Dads New Zealand Mince Stew

Hmmmmm… I’m not sure if it’s chili, or stew or a shepherds pie without the crust, but there is nothing like it over some toast on a cold night, rich and hearty, just downright yummy if you ask me. We always experiment a little with our ingredients but it always comes out great. I’m thinking of going and making a pot right now, oh and it’s even better the days after you make it, just go ahead and microwave some, put it on baked potatoes, roll it up in bread, use it anyway you like.

INGRIDIENT

DIRECTION

Step: 1

Heat oil in a large pot over medium heat. Saute onions until browned; remove from pot, and set aside. Add ground beef to pot, and cook until evenly brown. Add garlic, and cook for 2 minutes. Stir in browned onions, and cook on high heat for 3 to 5 minutes. Stir in 1 cup of water. Reduce heat, cover, and simmer for 20 minutes.

Step: 2

Stir in ketchup, beef stock, and teriyaki sauce. Season with pepper, curry powder, garlic powder, and onion powder. Cover, and simmer for about 2 hours.

Step: 3

Mix together 1 tablespoon flour and 1/2 cup water. Stir into stew, and cook until thickened.

NUTRITION FACT

Per Serving: 474 calories; protein 21.9g; carbohydrates 25.4g; fat 32.4g; cholesterol 96.5mg; sodium 934.7mg.

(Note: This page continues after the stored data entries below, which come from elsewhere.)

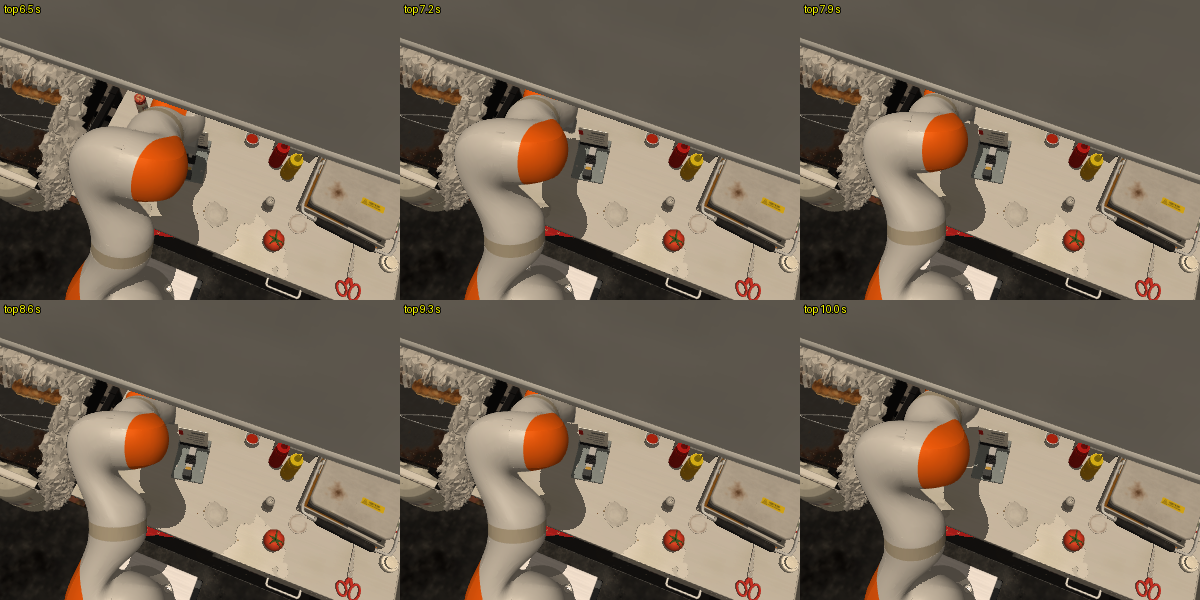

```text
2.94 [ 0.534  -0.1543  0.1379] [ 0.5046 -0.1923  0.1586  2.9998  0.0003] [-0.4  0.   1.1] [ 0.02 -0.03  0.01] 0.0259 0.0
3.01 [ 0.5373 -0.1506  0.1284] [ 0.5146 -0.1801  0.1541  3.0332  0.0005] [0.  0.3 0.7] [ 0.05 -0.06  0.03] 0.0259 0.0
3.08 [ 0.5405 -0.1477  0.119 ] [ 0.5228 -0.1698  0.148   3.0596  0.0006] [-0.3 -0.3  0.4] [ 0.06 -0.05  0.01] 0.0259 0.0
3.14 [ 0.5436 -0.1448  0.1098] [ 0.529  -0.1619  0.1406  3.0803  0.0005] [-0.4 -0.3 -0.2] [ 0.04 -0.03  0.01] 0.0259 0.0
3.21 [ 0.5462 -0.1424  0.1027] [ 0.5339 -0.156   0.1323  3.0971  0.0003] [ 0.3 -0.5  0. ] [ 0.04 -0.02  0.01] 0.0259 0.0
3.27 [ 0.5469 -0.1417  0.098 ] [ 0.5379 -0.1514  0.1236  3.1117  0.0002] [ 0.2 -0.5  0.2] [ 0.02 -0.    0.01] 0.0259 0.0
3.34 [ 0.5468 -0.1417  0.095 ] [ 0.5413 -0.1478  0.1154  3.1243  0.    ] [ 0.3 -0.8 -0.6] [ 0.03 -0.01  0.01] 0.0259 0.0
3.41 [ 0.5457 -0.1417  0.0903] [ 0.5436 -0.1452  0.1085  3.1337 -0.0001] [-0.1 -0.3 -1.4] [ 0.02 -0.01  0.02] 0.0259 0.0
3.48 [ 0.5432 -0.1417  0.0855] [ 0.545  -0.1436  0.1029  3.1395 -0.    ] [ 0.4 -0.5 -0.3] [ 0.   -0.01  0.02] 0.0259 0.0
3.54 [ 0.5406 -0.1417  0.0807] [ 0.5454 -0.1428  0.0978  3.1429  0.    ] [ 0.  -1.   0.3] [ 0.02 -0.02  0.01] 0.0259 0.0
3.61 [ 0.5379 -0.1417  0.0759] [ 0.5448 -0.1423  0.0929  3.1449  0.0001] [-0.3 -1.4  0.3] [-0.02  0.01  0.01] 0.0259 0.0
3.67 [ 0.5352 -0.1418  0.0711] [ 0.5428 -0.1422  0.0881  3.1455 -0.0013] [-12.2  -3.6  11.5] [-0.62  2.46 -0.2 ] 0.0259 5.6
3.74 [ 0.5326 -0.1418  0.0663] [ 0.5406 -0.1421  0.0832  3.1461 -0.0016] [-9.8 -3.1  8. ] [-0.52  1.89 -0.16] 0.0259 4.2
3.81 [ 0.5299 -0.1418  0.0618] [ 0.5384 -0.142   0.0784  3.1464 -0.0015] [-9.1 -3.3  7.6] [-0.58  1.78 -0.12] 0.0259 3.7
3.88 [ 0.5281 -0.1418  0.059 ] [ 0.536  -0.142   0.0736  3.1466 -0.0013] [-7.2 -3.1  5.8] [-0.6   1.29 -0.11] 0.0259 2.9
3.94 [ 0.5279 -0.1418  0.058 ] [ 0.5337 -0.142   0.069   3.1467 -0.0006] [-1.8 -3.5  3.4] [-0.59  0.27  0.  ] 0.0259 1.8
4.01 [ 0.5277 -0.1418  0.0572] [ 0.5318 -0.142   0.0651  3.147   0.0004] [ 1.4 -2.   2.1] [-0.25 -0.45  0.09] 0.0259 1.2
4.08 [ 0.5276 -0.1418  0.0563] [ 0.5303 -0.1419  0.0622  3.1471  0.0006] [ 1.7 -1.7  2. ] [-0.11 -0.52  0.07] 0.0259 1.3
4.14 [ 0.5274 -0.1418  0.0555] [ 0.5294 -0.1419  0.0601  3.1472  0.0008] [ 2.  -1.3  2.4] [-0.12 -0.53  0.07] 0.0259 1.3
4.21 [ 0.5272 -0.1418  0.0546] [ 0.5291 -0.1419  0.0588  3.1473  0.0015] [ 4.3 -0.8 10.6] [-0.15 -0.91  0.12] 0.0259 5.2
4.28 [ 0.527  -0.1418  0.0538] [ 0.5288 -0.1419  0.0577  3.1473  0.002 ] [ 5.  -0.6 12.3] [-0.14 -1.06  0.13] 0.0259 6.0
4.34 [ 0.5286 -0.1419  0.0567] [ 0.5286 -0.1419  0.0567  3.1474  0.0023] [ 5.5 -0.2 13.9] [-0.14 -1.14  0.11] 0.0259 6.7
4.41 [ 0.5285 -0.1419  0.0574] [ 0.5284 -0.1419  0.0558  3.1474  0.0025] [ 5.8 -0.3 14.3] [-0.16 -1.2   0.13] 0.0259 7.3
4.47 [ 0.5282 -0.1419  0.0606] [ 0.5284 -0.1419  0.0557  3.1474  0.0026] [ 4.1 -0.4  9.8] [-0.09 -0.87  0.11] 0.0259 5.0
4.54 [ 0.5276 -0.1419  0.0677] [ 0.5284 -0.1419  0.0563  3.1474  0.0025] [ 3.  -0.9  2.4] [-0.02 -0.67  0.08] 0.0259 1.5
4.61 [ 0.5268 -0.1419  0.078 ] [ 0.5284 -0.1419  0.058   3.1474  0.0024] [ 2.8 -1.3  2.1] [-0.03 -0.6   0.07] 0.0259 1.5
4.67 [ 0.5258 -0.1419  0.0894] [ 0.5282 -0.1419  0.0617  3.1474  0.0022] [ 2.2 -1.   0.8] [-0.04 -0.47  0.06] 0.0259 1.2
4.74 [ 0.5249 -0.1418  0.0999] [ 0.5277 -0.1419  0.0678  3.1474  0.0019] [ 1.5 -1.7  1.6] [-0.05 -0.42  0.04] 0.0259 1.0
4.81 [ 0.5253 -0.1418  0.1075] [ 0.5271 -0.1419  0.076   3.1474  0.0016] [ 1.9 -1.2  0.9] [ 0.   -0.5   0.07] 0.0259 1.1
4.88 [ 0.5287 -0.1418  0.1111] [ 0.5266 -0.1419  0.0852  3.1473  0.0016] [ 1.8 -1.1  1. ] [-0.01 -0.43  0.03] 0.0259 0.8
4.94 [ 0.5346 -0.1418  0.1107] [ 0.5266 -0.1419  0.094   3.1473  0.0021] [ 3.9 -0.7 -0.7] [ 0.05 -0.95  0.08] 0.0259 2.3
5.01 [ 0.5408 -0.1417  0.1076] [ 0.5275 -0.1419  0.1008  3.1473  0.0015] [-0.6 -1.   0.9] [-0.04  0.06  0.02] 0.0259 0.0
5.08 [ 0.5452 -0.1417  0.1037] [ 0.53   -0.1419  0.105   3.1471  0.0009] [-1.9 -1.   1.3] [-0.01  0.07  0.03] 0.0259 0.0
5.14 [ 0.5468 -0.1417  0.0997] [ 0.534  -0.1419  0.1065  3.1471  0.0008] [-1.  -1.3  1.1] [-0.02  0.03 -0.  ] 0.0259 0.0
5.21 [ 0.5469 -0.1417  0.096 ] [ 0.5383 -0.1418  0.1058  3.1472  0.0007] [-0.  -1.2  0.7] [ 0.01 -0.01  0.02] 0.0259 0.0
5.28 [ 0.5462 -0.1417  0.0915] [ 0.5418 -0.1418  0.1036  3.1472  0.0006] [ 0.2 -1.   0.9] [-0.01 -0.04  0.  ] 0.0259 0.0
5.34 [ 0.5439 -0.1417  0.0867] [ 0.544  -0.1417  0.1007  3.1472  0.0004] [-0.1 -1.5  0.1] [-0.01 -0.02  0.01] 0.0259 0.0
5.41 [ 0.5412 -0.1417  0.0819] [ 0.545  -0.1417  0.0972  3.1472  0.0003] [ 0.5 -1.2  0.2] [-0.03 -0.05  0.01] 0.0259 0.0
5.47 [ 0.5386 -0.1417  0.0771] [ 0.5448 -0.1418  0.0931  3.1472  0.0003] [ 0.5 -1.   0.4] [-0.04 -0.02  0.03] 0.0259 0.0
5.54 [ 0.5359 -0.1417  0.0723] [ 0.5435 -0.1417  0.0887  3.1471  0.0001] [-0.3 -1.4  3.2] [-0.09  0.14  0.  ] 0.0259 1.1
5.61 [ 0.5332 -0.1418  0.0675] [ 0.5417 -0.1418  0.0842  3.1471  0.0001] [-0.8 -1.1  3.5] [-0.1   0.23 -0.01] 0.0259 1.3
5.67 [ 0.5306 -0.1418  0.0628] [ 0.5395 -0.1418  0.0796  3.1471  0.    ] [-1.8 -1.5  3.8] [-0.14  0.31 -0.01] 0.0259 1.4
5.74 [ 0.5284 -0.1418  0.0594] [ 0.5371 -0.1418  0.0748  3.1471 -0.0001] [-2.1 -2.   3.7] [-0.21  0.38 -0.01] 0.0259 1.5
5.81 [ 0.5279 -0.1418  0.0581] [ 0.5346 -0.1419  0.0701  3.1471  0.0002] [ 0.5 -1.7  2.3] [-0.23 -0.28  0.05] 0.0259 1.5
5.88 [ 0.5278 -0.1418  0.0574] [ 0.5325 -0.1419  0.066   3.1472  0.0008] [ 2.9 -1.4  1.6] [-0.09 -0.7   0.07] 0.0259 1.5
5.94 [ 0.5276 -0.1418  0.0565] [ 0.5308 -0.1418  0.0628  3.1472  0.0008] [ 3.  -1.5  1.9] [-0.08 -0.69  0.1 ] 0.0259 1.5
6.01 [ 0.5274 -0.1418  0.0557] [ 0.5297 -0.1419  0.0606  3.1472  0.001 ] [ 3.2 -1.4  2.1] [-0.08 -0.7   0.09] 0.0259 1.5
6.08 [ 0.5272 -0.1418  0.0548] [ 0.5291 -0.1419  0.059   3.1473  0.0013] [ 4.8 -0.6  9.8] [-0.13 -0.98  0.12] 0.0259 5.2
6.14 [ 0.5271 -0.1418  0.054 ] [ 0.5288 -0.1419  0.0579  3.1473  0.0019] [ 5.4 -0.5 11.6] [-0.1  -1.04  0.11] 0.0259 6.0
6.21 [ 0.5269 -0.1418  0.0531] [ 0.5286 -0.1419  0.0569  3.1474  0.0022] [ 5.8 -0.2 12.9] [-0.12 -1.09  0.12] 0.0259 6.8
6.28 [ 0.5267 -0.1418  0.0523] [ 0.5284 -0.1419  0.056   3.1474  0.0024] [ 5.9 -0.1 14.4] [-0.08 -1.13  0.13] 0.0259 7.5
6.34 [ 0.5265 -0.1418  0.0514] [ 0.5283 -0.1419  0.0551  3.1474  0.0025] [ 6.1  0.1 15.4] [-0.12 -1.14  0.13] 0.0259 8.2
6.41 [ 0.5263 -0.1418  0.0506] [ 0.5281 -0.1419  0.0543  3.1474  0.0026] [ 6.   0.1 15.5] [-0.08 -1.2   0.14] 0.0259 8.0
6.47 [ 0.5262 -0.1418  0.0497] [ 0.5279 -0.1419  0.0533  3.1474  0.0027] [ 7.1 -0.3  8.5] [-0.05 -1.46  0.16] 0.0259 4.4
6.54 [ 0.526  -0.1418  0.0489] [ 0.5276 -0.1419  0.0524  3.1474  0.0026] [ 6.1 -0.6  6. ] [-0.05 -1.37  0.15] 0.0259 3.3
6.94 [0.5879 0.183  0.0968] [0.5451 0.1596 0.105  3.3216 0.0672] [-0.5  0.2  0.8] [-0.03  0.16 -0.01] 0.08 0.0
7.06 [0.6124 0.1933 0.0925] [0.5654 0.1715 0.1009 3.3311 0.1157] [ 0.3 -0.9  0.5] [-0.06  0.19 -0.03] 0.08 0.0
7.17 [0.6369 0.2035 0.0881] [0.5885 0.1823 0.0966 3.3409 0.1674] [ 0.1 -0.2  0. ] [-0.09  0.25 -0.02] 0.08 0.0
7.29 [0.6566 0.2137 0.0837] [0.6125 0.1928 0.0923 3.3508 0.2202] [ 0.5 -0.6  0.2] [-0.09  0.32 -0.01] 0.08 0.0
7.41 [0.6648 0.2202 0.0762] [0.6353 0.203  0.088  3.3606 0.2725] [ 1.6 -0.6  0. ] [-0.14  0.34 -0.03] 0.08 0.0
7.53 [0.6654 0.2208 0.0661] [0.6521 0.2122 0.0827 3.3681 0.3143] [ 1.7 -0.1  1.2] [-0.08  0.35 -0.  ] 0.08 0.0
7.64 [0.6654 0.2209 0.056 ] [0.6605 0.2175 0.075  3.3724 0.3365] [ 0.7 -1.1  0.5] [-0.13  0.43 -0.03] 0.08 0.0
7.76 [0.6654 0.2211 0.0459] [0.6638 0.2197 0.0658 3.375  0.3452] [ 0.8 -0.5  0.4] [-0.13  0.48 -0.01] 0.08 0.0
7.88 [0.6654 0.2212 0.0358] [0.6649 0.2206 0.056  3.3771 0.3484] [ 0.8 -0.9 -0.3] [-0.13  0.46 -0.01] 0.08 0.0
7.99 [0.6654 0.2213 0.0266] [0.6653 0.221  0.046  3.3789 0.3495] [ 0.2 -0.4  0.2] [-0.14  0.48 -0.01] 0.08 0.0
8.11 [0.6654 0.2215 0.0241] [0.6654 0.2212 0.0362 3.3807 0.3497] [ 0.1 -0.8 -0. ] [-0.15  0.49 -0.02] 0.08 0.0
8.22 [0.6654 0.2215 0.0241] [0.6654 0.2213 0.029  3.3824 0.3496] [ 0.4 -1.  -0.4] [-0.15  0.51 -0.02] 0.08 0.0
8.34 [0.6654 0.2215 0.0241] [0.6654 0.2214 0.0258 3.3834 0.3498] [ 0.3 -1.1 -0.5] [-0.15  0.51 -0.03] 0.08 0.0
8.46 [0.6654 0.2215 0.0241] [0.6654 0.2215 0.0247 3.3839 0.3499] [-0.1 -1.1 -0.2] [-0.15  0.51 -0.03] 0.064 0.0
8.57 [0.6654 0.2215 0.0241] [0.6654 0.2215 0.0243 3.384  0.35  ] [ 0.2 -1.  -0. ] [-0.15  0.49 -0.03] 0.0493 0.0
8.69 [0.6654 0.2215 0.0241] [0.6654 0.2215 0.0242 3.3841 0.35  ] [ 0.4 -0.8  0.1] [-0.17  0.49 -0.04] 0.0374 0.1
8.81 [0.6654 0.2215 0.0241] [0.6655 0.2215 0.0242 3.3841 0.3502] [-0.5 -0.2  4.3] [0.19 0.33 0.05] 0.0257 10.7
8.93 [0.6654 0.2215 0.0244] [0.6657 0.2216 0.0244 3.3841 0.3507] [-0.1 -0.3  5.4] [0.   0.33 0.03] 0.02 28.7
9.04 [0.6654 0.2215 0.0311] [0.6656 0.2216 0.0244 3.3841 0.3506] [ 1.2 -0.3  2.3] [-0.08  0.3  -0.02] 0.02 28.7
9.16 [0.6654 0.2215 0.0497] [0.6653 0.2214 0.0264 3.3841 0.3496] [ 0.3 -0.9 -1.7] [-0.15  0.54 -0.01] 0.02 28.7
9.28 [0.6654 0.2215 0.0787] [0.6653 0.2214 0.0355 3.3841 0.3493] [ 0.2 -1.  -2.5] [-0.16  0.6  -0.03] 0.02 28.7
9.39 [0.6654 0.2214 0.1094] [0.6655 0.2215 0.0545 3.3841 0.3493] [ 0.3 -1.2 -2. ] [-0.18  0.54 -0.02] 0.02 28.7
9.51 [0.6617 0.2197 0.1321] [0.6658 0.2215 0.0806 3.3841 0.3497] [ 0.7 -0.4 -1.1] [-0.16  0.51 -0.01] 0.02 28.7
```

The word “stew” can refer to both a dish and a make dishes method. Stewing makes not fast cooking chunks of meat, raw fruit or beans in a tastefull water based . It’s similar to braising, instead it does have a few notable differences. The meat is chopped into few of pieces instead of being processing menu all of it , and the water based material completely covers the contents in a stew as different to a braise’s halfway full . When meat or raw fruit are cooked using this method, the resulting dish is called stew.

Stew has a reputation for making a rib-sticking meal that comfortable you up on a freezing , winter day. It’s right that ; a bowl of old menu of beef stew does have warming properties , but stew’s comfort factor more than a way beyond preserving you from the chill . It’s all about those soft and chunks of meat and vegetables, swimming in a thick, ultra-rich gravy. The more they come together make the greatest comfort food, no matter the weather.